Ces partis pour exercer leur droits devront aussi respecter leur devoirs en se soumettant au contrôle rigoureux et obligatoire de leurs biens, de leurs sources de financements et de leur trésorerie.
Pour éviter l’émiettement et l’éclatement en myriades de petits partis créés souvent dans un but égoïstes et électoralistes , seuls les partis ayant un nombre critique ( a définir) de véritables adhérents vérifiés, et affiliés depuis au moins deux ans pourront participer aux différentes élections dans le cadre de la constitution, ces restrictions ne concernent évidemment pas les associations citoyennes pour les élections municipales.
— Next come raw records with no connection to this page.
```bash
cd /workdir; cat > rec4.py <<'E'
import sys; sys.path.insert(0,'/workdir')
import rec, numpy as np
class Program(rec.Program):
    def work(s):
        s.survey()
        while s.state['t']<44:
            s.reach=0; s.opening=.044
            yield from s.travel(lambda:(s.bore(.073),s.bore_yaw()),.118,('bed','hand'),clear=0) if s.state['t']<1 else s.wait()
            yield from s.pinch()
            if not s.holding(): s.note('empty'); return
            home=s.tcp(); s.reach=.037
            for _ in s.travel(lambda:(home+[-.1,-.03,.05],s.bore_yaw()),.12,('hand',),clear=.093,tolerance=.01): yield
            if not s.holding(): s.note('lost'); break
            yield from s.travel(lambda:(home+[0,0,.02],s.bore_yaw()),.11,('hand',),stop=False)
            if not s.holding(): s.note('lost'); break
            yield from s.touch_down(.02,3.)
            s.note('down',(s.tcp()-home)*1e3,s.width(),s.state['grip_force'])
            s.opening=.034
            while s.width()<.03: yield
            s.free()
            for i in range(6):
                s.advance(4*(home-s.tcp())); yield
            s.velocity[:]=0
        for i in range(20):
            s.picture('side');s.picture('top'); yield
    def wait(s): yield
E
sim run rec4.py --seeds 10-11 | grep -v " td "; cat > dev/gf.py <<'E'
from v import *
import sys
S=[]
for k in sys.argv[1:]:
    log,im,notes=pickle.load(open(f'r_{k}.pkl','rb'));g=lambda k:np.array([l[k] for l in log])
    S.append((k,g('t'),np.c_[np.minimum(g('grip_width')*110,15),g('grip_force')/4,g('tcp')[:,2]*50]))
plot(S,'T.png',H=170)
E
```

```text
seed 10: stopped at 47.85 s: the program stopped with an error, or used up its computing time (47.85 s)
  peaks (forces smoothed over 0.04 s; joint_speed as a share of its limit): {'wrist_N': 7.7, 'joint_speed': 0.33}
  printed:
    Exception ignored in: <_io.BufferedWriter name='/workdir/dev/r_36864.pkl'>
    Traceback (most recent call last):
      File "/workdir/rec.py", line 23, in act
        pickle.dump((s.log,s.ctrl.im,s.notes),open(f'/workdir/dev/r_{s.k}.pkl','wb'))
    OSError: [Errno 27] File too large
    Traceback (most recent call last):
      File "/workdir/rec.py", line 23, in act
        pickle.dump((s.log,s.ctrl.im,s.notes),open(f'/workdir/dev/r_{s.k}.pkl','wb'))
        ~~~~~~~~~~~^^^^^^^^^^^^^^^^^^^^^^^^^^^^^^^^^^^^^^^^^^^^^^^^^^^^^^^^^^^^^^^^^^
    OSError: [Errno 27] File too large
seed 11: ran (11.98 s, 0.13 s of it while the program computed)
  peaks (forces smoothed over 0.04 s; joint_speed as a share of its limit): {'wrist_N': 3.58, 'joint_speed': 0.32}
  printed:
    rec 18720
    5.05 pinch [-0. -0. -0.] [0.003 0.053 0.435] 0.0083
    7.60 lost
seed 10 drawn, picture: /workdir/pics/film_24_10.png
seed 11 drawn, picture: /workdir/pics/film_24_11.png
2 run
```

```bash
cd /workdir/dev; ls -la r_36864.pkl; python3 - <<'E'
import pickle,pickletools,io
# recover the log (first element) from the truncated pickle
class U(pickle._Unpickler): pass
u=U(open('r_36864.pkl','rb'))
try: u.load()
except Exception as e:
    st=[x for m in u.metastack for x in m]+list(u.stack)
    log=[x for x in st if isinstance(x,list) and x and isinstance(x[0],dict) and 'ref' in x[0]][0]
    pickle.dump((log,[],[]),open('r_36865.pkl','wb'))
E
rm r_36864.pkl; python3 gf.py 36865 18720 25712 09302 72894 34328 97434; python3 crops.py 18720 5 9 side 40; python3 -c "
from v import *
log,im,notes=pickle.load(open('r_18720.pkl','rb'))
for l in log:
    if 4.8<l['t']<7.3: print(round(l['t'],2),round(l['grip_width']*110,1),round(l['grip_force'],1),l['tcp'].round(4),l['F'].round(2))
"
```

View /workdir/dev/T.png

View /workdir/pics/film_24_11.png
Tous les partis pouvant participer aux élections ( donc « riches ») ne pourront bénéficier que de subventions minimales (à fixer) en fonction de leur résultats au élections.
L’exercice de la démocratie devra se financer par les adhésions et la participation aux frais, des militants des partis. Les dons en nature et en  numéraires  devront être très rigoureusement  précisés et contrôler par des institutions indépendantes  de l’exécutif.
Les partis groupusculaires, du fait de leur nombre d’adhérents en deçà du seuil critique ( a définir) bénéficieront obligatoirement de tous les moyens mis à disposition des autres partis afin de leur permettre d’exprimer leurs idées publiquement en touchant la population de tout le pays et pourront ainsi enrichir le débat contradictoire et par là recruter éventuellement des militants.

Nous sommes mener par l’espoir mais aussi par la volonté de sauver la Tunisie.
Le devoir de tout citoyen et véritable patriote est de de combattre selon ses moyens certes mais surtout par son action citoyenne militante
Il faut sauver la Tunisie, sauvegarder son indépendance, pérenniser sa démocratie et en faire un exemple pour le monde arabo-musulman et aussi plus généralement pourquoi pas pour le monde entier.
Les forces vivent de la Tunisie ne se résument pas aux prestations des minables hommes « politiques » qui s’agitent devant les caméras.
Le nombre de tunisiens compétents et talentueux est énorme rapporté au nombre de la population, une grand nombre  est à l’étranger mais ils attendent tous,  qu’ils soient binationaux ou pas la possibilité d’exercer leurs talents dans leur nation  mère et d’y amener la richesse de leur savoir.

Redonnons aux tunisiens la fierté d’être tunisien.
Redonnons à la Tunisie le capital de confiance et de notoriété internationale qui existait avant la venue du cancer islamiste des Frères Musulmans.
A nous tous de peser par l’action et les idées.
Personne ne détient la vérité mais le brassage des idées et leur confrontation s’en approchent.